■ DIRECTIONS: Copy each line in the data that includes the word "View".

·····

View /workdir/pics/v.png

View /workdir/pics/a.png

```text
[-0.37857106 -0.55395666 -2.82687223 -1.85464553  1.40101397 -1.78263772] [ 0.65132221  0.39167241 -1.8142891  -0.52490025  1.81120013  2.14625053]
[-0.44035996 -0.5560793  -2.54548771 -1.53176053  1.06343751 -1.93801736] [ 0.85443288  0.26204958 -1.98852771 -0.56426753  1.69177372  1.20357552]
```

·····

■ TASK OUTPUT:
View /workdir/pics/v.png
View /workdir/pics/a.png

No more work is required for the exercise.